陆衡轻蹙一笑,声音很轻,“你说得对,中年了。”
但其实陈自原看陆衡,不管是头发的颜色,还是五官呈现出来的效果,特显小,中年不至于,顶多二十七八吧。他俩不熟,问年龄不合适。
陆衡没声儿了,呼吸很缓还有点儿长,应该睡着了,但睡得不太安稳,露出来的半截脖颈都是冷汗,额头也有汗,被头发遮住了。
陈自原在路口停下车,他默不作声地看着陆衡,轻轻蹙眉。
陆衡以为自己是闭目养神,睡了多久他不知道,后来感觉车没在动了,身边好像也没人了,在梦里惊出一身汗,猛地睁开眼睛,迷茫起来。

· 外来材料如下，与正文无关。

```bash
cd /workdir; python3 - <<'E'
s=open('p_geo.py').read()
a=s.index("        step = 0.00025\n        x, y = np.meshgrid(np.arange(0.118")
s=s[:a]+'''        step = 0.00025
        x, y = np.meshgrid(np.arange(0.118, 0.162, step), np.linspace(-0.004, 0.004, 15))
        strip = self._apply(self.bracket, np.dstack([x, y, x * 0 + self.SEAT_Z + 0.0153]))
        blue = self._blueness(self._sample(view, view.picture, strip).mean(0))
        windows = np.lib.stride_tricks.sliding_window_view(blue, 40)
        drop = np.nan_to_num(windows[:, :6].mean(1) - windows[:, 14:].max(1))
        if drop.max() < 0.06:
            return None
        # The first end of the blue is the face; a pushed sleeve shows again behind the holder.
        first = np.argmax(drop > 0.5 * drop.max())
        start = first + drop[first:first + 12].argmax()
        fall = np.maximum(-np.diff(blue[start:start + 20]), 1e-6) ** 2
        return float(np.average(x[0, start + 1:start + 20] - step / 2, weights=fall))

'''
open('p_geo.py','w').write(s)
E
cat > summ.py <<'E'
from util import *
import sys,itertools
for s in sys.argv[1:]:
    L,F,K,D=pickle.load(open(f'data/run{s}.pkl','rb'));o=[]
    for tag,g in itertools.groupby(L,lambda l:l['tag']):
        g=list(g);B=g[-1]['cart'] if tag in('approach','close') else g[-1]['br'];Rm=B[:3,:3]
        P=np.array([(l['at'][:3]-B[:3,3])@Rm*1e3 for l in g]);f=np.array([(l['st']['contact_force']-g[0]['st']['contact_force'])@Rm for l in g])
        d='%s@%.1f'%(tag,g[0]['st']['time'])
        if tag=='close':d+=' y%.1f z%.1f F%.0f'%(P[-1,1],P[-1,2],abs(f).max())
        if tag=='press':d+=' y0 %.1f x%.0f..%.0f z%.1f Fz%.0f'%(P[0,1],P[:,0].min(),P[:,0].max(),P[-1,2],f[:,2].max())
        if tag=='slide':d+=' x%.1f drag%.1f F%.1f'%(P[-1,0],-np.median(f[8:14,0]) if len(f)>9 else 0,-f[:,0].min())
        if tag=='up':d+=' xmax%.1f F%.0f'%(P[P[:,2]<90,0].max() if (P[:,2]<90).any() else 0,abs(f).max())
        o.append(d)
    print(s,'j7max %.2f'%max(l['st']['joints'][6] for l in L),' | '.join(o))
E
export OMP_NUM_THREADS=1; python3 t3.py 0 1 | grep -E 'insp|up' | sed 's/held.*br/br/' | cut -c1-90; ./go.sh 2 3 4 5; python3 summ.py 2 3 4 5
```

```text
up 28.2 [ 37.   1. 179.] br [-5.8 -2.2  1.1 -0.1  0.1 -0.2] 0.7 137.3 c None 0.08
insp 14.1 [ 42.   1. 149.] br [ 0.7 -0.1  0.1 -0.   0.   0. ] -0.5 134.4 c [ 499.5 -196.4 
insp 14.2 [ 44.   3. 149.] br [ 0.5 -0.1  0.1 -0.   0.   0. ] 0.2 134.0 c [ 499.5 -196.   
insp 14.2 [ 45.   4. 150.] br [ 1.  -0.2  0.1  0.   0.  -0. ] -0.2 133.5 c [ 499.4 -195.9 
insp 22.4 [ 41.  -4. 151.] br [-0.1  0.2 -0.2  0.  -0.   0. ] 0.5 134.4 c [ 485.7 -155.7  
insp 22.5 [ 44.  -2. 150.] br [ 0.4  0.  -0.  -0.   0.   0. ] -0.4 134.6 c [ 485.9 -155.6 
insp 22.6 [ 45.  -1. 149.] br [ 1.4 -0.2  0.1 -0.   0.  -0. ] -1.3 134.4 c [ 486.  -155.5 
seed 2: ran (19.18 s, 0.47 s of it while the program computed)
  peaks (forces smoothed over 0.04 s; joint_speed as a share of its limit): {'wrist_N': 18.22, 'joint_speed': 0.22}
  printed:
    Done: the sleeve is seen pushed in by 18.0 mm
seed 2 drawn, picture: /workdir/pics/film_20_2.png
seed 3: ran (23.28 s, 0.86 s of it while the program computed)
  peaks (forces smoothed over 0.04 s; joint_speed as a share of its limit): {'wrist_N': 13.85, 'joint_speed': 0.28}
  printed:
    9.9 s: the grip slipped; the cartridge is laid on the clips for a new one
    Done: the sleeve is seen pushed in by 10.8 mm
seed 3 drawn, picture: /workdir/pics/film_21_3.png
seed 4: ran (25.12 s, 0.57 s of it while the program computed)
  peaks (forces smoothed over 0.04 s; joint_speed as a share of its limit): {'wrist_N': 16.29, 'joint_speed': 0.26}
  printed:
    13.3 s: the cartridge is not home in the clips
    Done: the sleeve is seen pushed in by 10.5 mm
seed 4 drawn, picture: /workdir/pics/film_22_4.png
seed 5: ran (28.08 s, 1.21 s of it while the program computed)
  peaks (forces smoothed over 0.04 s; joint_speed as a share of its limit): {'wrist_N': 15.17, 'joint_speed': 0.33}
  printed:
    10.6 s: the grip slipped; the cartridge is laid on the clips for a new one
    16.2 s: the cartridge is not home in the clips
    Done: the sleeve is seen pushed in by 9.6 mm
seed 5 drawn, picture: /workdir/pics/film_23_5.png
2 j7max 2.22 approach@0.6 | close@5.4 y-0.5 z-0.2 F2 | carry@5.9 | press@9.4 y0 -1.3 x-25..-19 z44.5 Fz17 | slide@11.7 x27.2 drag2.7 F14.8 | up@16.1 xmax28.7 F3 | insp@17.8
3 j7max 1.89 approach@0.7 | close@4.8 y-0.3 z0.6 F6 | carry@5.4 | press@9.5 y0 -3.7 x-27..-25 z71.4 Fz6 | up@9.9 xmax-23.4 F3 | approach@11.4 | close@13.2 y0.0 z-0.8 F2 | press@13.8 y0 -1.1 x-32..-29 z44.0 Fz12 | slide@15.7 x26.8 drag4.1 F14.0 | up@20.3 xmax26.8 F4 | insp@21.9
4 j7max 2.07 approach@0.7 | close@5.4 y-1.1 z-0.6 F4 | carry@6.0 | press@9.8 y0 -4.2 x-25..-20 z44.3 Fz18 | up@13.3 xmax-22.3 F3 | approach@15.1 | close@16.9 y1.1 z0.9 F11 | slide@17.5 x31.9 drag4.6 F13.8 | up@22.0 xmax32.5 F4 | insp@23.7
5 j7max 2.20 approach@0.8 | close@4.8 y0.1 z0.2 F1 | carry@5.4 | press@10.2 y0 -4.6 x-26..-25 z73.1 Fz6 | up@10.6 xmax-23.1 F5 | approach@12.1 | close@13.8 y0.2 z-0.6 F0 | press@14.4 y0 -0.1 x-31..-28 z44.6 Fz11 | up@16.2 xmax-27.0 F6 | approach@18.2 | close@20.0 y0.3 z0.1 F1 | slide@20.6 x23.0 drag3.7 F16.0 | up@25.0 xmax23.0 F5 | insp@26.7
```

驾驶座是空的,陆衡下意识开车门想逃走,没解开安全带,差点勒住脖子。陆衡恐惧车内密闭空间带来的窒息感,他要极力冲破阻碍,可撞击和尖叫把他困在原地动弹不得。
直到陈自原的声音再次出现,他从马路对面匆匆跑回来,打开车门,冷风混着雪子灌进来,吹在陆衡脸上,他后颈的神经抖索一下,神志突然清醒。